Around 2010 SuccessFactors announced that they would build out core HRMS. It was a brilliant marketing play by Lars. Other talent management vendors followed in a bit of a panic. It marked the beginning of the end integrated talent management category.
How hard can it be to store a bunch of data about employees and pass it around.
Turns out it is really hard (From my Gartner perch I remember being rather tough on Kara Wilson and Dmitri Krakovsky at the time).
It requires massive major architectural revisions, and many of the design decisions that make perfect sense in a standalone talent management application are deadly for a core HRMS. One needs to think of effective dates, transactional reporting, workflow, audit logs, mass changes, authorizations, bi-directional integrations, extensibility require a rather different product and engineering mindset, a shed load of R&D budget, and essential are early adopters with immense patience. It also completely messes with your partner strategy, and the buying centre changes.
SuccessFactors first attempt stumbled, and building Employee Central took far more effort and time than the original plan before it succeeded, but succeed it eventually did. The other talent management vendors tried but failed.
The path from talent management to transactional system of record involves camels and eyes of needles.
more on SuccessFactors history here.
Moving swiftly on to 2024.
We are in the next wave of talent management vendors moving into core HR, and core HR vendors thinking they can do global payrolls. I read of successful modern talent management vendors announcing they are doing a core HRMS. I smile wryly and shudder slightly, and wish them lots of luck. They may succeed, but it will be hard. AI or not. Don’t get me started on global payroll.
A little while ago I saw that Lattice launched a core HRMS. My initial thoughts were here we go again.
This week, their CEO, Sarah Franklin, pulled off a genius marketing move. She announced that they could manage AI workers in their product.
Today, Lattice made history: We became the first company to give digital workers official employee records in Lattice. This marks a huge moment in the evolution of AI technology and of the workplace. It takes the idea of an “AI employee” from concept to reality – and marks the start of a new journey for Lattice, to lead organizations forward in the responsible hiring of digital workers.

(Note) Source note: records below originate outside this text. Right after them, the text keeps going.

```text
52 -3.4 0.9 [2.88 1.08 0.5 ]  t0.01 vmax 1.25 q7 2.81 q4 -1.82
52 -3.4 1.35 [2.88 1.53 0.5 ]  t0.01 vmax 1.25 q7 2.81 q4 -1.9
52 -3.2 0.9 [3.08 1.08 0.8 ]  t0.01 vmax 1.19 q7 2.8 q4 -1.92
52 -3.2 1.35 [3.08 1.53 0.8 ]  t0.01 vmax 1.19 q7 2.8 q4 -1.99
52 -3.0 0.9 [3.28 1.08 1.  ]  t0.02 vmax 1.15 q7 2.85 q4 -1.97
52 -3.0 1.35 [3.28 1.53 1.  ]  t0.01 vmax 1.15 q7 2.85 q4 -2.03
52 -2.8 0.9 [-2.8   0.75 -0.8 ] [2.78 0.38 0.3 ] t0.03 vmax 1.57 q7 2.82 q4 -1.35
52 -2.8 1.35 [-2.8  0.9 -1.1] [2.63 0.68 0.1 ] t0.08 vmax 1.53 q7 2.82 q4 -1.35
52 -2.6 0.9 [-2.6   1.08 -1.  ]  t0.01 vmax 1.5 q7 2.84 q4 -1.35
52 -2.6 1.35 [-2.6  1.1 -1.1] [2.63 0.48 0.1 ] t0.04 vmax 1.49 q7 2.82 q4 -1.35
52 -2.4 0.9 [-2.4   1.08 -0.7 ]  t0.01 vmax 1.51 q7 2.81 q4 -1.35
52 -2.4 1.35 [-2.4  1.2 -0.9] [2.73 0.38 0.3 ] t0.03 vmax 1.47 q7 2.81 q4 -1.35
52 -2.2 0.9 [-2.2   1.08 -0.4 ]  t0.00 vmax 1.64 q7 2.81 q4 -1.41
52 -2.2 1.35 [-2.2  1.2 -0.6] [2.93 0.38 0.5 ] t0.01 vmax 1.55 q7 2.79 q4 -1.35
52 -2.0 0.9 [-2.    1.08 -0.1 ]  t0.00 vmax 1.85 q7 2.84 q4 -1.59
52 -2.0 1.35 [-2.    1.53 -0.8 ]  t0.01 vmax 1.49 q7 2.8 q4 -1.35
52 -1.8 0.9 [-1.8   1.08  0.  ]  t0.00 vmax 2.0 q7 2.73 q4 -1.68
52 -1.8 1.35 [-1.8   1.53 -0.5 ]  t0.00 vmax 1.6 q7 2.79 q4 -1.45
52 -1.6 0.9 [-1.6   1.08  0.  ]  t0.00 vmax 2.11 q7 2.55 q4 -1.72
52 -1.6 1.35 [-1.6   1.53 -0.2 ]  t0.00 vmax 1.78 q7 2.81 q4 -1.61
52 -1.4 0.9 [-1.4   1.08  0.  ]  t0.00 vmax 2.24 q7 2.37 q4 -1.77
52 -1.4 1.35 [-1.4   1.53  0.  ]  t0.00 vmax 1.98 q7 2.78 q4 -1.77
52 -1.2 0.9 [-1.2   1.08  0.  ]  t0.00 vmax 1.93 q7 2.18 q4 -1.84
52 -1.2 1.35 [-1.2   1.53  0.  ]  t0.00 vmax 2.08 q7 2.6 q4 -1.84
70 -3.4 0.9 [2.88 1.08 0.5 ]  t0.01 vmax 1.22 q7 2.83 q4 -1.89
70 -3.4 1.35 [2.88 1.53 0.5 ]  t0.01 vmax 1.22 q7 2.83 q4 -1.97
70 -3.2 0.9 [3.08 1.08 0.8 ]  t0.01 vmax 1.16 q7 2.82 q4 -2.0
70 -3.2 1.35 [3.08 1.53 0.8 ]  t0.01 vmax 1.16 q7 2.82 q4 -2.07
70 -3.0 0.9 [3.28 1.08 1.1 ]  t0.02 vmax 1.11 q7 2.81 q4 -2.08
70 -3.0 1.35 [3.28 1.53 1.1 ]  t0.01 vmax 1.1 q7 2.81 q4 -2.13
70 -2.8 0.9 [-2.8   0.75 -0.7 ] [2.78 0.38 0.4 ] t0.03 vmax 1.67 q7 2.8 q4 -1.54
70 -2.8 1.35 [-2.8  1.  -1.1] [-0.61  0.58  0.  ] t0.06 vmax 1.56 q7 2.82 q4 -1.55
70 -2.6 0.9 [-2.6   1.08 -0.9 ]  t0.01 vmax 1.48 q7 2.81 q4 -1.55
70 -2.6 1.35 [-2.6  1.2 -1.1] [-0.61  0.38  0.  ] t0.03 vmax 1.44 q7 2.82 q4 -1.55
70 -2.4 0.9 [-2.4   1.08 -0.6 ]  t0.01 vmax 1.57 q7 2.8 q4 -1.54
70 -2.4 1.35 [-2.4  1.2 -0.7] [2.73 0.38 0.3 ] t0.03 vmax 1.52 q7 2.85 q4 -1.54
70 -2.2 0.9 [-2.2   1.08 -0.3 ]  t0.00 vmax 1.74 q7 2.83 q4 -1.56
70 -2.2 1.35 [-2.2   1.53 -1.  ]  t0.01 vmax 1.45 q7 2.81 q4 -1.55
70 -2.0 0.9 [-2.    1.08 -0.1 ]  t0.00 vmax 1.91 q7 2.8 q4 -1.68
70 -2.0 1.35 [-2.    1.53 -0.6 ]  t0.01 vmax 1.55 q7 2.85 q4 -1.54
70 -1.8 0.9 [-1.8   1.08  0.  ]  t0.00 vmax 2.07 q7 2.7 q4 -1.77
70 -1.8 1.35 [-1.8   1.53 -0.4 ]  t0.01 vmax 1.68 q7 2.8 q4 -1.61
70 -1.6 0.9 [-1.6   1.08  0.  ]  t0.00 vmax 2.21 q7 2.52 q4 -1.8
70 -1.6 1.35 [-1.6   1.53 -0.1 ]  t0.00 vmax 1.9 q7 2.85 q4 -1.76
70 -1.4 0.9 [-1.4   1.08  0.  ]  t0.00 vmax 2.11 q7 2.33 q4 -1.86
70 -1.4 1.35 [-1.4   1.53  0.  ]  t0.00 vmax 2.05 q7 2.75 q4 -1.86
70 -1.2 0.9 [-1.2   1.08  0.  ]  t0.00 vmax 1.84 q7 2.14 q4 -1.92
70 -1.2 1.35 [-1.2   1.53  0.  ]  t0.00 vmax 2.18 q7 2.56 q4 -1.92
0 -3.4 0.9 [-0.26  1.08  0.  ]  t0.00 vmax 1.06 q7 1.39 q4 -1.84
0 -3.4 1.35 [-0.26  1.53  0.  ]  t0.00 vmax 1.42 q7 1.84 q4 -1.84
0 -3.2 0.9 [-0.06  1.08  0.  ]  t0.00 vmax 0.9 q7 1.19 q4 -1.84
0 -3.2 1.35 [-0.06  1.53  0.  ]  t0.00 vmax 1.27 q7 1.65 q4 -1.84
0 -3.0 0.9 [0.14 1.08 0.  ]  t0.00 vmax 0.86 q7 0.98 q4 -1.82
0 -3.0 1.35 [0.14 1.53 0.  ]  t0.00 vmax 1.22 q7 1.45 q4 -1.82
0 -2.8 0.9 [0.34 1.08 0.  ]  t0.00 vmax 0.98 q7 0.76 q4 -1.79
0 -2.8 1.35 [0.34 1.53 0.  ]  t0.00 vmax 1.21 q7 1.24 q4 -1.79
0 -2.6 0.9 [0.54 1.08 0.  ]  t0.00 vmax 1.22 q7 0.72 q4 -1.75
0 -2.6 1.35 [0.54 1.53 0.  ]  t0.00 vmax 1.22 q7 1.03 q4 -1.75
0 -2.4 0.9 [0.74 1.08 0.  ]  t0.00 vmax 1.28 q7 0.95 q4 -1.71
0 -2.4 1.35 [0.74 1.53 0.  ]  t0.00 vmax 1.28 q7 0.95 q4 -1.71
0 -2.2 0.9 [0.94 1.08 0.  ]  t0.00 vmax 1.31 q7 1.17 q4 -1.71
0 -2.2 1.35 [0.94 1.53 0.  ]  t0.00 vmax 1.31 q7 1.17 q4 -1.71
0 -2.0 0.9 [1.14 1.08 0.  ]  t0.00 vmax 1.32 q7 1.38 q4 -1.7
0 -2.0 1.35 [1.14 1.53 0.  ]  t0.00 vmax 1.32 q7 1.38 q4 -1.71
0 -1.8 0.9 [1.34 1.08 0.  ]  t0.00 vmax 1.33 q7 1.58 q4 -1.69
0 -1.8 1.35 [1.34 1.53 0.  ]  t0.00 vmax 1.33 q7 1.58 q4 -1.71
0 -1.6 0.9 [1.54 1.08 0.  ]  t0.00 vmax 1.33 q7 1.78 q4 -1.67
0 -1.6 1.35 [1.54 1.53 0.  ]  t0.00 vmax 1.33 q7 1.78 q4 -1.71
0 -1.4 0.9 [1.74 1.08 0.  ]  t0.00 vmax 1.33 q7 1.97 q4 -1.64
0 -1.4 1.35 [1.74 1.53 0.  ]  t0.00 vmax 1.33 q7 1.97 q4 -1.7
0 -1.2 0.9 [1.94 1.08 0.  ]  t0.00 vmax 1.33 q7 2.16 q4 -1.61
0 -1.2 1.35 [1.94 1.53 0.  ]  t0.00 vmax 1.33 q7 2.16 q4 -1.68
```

Whether they can or not, or if this even makes business is, for now, irrelevant. It creates a controversial and disruptive vision that will likely require a response from the rest of the market.
This straight out of the Lars’ play book, and I mean that as a deep compliment.
Well played Lattice. I’m not sure if you can build a core HRMS, but you do know how to shift a narrative in your favour.
I have long post on the way on what I think the next generation core HR architecture will involve, but don’t hold your breath.
As I usually do, there is a song at the end. The new song from EELS. It is a goody.
Well this turned in a direction I didn’t expect. Lattice raised the ire of a good few people. Marketing is hard.
Building a core HR is not for the faint of heart. Growing and scaling a core HR is also a huge effort. I also love the idea of asking different questions about work, workers and jobs though - I'm here for that every day of the week.